Thermal effects of acceleration through random classical radiation

The thermal effects of acceleration found by Davies and Unruh within quantum field theory are shown to exist within random classical radiation. The two-field correlation functions for random classical radiation are used as the basis for investigating the spectrum of radiation observed at an accelerating point detector. An observer with proper acceleration $a$ relative to the Lorentz-invariant spectrum of random classical scalar zero-point radiation finds a spectrum identical with that given by Planck's law for scalar thermal radiation where the temperature is related to the acceleration by $T=\frac{\hslash a}{2\pi \mathrm{ck}}$. An observer with proper acceleration $a$ relative to the Lorentz-invariant spectrum of random classical electromagnetic radiation finds a stationary radiation spectrum which is not Planck's spectrum.
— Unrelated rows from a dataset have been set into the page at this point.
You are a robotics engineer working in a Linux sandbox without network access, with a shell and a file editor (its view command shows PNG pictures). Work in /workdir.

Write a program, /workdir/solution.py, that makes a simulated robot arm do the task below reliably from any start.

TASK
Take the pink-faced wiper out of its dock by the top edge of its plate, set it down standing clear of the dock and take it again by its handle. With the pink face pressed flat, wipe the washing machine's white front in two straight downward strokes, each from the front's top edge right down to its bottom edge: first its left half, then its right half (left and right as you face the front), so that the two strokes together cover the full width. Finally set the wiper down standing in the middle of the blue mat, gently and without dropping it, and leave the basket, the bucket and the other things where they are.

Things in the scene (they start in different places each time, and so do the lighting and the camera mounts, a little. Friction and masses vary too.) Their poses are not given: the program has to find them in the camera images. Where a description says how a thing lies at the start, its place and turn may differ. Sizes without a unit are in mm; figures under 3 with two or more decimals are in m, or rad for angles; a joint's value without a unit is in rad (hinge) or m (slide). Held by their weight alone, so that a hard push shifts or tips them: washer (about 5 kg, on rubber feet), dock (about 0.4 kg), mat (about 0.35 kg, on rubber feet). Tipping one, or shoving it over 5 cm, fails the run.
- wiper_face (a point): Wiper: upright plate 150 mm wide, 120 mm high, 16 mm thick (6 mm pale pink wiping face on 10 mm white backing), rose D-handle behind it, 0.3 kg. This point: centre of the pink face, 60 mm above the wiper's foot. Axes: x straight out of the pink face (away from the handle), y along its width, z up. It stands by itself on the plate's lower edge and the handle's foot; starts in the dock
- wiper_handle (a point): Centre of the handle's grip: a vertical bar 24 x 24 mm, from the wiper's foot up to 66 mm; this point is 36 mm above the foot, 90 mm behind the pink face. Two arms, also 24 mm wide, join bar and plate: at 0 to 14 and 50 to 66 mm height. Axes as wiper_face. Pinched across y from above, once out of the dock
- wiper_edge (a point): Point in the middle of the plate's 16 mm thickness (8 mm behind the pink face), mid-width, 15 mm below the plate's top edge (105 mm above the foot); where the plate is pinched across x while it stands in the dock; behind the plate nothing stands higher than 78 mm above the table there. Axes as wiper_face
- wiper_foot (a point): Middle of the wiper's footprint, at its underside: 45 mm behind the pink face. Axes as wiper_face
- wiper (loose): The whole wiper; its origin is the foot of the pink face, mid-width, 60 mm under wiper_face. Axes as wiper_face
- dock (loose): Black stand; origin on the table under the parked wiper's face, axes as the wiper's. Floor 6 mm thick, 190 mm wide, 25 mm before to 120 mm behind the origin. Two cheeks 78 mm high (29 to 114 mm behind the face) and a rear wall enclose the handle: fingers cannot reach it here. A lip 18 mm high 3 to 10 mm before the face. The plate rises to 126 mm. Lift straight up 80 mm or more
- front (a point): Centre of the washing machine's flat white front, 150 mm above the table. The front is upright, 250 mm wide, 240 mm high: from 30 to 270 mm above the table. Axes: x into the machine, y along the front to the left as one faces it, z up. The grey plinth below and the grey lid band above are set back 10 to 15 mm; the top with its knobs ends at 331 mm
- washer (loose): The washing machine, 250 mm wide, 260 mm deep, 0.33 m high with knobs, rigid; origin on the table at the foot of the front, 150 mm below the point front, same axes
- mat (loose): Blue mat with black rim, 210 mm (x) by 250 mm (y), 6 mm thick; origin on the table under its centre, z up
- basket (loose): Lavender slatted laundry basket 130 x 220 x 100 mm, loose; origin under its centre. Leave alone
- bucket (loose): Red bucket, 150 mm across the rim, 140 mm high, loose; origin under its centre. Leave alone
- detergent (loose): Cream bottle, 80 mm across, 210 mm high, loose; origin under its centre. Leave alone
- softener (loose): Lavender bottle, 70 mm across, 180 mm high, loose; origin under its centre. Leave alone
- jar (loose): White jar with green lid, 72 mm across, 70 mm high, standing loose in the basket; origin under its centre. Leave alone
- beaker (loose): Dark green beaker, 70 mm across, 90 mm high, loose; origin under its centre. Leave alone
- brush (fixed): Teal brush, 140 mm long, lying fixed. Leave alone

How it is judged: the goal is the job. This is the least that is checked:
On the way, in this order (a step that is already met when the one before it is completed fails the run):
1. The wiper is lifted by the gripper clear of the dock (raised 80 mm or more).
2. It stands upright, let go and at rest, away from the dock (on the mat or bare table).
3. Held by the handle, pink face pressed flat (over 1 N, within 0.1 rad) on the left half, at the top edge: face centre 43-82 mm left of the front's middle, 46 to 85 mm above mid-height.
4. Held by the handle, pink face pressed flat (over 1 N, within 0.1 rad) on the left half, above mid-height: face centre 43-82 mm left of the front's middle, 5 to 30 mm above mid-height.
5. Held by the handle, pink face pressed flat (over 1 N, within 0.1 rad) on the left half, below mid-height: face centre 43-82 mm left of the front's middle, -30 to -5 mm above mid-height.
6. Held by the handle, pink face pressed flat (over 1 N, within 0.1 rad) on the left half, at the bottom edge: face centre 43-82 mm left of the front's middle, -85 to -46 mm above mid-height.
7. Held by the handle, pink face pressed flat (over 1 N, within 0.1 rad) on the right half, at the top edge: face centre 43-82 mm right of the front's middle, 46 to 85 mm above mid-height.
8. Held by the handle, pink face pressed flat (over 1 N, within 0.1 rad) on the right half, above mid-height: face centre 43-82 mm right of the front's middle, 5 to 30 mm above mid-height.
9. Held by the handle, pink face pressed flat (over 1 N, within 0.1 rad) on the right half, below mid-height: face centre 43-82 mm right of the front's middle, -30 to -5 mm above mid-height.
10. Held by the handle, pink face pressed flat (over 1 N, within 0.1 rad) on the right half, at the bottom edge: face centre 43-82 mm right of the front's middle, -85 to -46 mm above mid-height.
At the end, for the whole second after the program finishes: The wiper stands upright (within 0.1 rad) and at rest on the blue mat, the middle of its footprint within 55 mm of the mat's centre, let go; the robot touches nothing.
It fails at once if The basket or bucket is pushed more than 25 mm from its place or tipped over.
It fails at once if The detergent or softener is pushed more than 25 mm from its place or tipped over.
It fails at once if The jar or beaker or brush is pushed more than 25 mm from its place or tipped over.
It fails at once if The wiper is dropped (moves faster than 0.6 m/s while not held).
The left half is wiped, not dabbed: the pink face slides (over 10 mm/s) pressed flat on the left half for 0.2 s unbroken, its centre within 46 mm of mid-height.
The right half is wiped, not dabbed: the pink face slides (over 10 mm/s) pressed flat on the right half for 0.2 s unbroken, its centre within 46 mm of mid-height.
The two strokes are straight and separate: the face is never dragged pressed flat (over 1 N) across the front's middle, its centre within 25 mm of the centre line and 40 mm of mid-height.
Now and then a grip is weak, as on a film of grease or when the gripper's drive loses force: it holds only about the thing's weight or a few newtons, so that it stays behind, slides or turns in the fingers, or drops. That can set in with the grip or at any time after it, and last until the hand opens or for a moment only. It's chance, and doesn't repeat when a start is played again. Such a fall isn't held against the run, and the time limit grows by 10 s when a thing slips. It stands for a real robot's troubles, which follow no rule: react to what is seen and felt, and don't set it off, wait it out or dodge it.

Rather, the observed spectrum in the electromagnetic case contains a term agreeing with Planck's electromagnetic spectrum plus an additional term. This spectrum for the electromagnetic case appears in the work of Candelas and Deutsch for an accelerating mirror and corresponds to thermal radiation in the non-Minkowskian space-time of the accelerating observer. The calculations reported here involve an entirely classical point of view, but are shown to have immediate connections with quantum field theory.